Он задумчиво сказал:
— Врут. Вы им не верьте. Русский человек любит мечтать, и поэтому незаметно для себя врёт, путая действительность с игрою своего ума. Один мужичок долго и убедительно приглашал меня к себе на пчельник, пришёл я, а пчельника-то у него не только нет, а и не было. Я спрашиваю: «Как же это, Фёдор Васильич, а?» А он: «Да, видишь ты, Федипорыч, больно у пчеляков у этих жизнь хороша. Думал я про них, думал, да на себя и выдумал». Вот и они, эти, тоже выдумывают на себя. Романтики, вроде вас, барин. А то ещё знал я бузулукского мещанина, который выдавал себя за фальшивомонетчика и, показывая людям настоящие казённые деньги, хвастался чистотою своей работы. Добился худой славы и даже обыска, а потом оказалось, что он и не пробовал никогда сам сделать хоть бы один двугривенный. Спрашивают его: «Зачем же ты, брат, оболгал сам себя?» — «Кому, говорит, от этого вред и худо? А мне, чай, приятно думать, что вот захочу и — готово, богат».
Перестал улыбаться, задумался, глядя далеко за реку, почти синюю, в шёлковые, на солнце, луга.
— Это, знаете, у нас черта серьёзная, глубокая черта — под нею, может быть, скрыто бьётся жажда иной жизни, под нею святое недовольство самим собою человек прячет. Развяжите-ка ему руки, и он перестанет мечтать, возьмётся за дело — возьмётся, это верно. Ведь те, которые перестали мечтать, уже теперь обнаруживают огромные силы, умеют побеждать чудовищные препятствия. Вот мне тут рассказывали об этих волжанах-судоходцах — какие фигуры, какое сказочное упорство в достижении целей! Нет, русский народ — хороший народ, чудеснейший народ, я вам скажу.
Всё это говорилось торопливо, горячо и настойчиво, как бы в споре с кем-то. Потом он встал, прошёлся по дорожке, оглядываясь вокруг, и снова сел.
— Вот — сзади нас семинария, немного далее — гимназия, против неё — дворянский институт, а под горою, в полусотне шагов от всех этих великолепий — почти доисторическая жизнь в ямах, под открытым небом, и дикие люди. Над этим стоит подумать, юноша! Надобно подумать. Ужасно плохо мы знаем жизнь и — что ещё того хуже — не хотим знать её, как бы нарочно стараемся видеть меньше, чем можем, бежим в колонии, прячемся в хаты с краю…
И с великой печалью он заговорил о сложной болезни того времени — я не помню точно его слов, но, мне кажется, он повторил их в рассказе «На границе человека».
«Время это было вот какое: отвращение ко всем иллюзиям, смех над всем, чему ещё недавно верили, холод и душевная пустота».
Говорил он тихонько, как бы стыдясь, что приходится говорить о таких печальных вещах, и всё оглядывался, словно не желая, чтобы, кроме меня, его слова слышал ещё кто-нибудь.

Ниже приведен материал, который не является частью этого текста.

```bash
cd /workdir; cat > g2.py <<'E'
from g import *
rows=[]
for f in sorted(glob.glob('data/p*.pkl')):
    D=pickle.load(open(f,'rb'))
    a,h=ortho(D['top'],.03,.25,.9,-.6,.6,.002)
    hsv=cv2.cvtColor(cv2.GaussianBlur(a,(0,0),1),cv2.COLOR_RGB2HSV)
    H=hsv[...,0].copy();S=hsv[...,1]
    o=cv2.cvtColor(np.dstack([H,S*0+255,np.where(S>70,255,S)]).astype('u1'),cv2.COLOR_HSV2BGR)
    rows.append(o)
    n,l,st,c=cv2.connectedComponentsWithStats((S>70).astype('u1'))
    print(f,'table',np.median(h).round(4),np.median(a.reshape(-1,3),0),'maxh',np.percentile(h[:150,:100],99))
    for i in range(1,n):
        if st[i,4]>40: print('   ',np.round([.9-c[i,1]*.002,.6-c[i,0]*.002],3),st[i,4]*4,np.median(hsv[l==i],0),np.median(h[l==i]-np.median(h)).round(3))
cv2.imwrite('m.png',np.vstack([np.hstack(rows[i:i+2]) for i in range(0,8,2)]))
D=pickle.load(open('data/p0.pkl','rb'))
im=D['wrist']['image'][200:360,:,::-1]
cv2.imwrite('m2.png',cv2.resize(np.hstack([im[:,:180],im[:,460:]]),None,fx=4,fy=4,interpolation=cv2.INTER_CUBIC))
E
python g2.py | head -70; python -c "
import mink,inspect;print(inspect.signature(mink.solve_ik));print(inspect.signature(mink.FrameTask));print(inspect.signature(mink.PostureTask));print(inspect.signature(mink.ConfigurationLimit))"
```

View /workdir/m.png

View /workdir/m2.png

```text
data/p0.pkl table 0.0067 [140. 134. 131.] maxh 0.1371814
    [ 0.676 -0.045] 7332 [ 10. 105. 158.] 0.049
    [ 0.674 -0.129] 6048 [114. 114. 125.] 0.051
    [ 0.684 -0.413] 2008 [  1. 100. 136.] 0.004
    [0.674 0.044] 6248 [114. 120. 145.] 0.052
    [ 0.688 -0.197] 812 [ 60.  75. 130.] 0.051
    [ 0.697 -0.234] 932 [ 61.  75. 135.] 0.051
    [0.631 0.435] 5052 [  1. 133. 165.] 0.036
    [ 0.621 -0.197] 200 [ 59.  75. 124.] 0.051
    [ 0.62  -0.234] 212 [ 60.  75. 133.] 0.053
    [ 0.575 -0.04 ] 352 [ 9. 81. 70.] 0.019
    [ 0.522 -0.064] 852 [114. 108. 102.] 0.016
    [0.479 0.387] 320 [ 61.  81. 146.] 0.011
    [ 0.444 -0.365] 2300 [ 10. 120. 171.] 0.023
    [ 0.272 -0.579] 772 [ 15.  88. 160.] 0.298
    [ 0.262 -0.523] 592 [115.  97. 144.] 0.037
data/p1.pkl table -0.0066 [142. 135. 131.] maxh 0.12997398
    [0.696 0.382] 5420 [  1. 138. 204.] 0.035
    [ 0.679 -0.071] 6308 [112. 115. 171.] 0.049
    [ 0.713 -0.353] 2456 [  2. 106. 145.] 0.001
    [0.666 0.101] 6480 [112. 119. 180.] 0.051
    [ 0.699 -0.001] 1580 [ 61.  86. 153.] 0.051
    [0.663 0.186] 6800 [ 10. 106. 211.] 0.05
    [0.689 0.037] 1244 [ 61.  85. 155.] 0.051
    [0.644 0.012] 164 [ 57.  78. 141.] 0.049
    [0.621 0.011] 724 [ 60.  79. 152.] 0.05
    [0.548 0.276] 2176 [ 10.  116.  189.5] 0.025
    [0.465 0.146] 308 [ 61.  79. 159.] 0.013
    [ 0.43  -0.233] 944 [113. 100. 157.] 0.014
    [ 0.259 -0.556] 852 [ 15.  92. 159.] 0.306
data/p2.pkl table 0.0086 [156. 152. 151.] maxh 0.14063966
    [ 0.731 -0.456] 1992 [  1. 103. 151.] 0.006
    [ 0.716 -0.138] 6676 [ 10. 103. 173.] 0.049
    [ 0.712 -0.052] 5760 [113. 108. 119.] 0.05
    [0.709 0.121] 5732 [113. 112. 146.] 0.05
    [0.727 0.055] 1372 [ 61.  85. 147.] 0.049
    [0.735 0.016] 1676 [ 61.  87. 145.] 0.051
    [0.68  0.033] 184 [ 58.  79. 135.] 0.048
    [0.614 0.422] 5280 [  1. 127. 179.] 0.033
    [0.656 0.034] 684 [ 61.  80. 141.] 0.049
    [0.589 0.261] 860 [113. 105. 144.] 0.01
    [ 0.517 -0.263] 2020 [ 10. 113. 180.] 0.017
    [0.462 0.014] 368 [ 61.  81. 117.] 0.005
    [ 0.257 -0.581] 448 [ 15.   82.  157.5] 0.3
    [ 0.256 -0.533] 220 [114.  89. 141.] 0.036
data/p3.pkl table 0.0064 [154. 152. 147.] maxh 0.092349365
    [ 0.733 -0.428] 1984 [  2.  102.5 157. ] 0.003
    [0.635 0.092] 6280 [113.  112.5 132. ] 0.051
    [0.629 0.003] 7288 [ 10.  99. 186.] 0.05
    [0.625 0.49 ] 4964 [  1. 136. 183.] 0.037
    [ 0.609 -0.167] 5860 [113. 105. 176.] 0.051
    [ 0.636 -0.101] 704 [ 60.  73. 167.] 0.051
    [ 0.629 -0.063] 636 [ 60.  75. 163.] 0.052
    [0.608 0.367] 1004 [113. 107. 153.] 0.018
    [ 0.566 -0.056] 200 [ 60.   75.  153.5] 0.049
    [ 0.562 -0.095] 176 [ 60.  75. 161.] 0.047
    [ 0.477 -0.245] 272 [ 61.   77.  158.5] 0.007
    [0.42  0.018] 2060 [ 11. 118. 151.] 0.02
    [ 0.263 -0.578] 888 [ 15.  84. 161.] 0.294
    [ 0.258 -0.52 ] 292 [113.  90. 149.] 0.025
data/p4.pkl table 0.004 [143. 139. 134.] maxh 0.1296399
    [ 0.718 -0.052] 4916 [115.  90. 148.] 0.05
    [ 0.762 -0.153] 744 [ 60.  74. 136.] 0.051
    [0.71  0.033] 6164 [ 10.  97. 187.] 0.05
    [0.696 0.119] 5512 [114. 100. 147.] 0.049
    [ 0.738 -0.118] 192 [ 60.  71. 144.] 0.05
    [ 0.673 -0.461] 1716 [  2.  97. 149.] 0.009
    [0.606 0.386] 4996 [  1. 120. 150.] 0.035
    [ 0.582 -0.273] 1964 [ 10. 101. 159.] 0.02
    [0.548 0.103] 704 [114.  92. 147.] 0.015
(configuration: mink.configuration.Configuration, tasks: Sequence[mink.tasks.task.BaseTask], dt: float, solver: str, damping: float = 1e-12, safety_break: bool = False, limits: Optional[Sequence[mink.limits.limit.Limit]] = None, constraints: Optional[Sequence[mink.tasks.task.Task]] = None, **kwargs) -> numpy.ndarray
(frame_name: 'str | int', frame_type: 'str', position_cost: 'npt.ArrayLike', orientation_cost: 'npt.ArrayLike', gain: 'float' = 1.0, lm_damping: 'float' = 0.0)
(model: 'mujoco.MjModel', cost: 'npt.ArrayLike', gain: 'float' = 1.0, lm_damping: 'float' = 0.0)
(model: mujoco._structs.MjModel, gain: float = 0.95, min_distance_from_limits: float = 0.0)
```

Сидел согнувшись, крепко стиснув колени пальцами худых рук, на лицо ему падала тень от шляпы, и глаза казались синими.
— Вот, вы рассказывали об этих людях под горою. Но — почему, подумайте, почему у нас люди так легко погибают? Ведь ужасно легко: жил человек, и — ничего, а вдруг — «сбился с пути». Смотрите — это невольно сказалось: жил, и — ничего! Все ходят как будто по скользкому месту; идёт — пошатнулся — упал и не за что придержаться — ничего нет подкрепляющего душу.